Your Pros with Cons in them:
-My sex life is just fine! Jerking off, sex with my bf, its all good! I'm definitely hornier than before, so now not only do I want to have sex more, but I jerk off quite often as well. I had to learn to scale myself back, Id jerk off so much I would rub myself raw! I don't have drying issues, but even if I did, I use lube anyway, so its not a problem for me.
-I'd advise you to re-learn how to sing in your new voice once it starts settling down into whatever range you end up in. Since you're a singer, I"m sure you have people you know who can help you re-learn your new range.
-I don't mind my new body hair. My arms are definitely more hairy, which I love! My legs have never been very hairy, and what new hair I have is mostly on my lower legs. I don't care, I like it. I have new hair in "other places" too, but as long as I don't have hair growing out of my nose or ears, I really don't care.

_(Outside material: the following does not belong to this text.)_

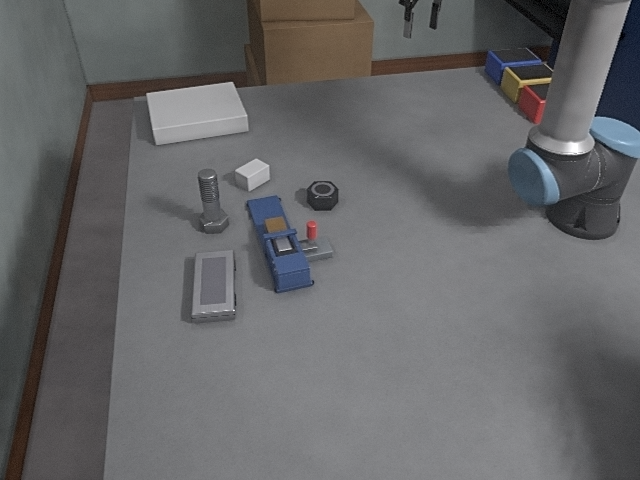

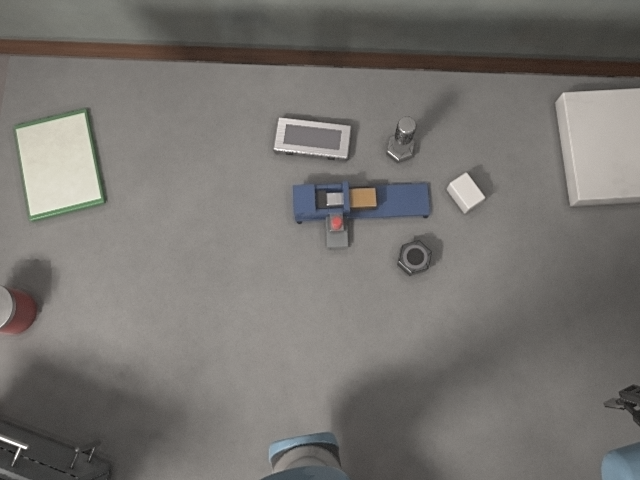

Honestly, by the time most of these changes began, I was so happy to have proof that I was transitioning, I didn't really care! And like you said, you can always stop taking T. I was prescribed Androgel, so I don't have to worry about needles. The irreversible stuff is fine, I HATE being seen as female, so being read as male is wonderful!
I plan on having top surgery someday. I'm currently doing my research as to what will be best for me, with the hopes that maybe in a year or so I'll be having it. Bottom surgery I'm not so sure I'll have, but it doesn't stop me from doing a bit of research in it anyways.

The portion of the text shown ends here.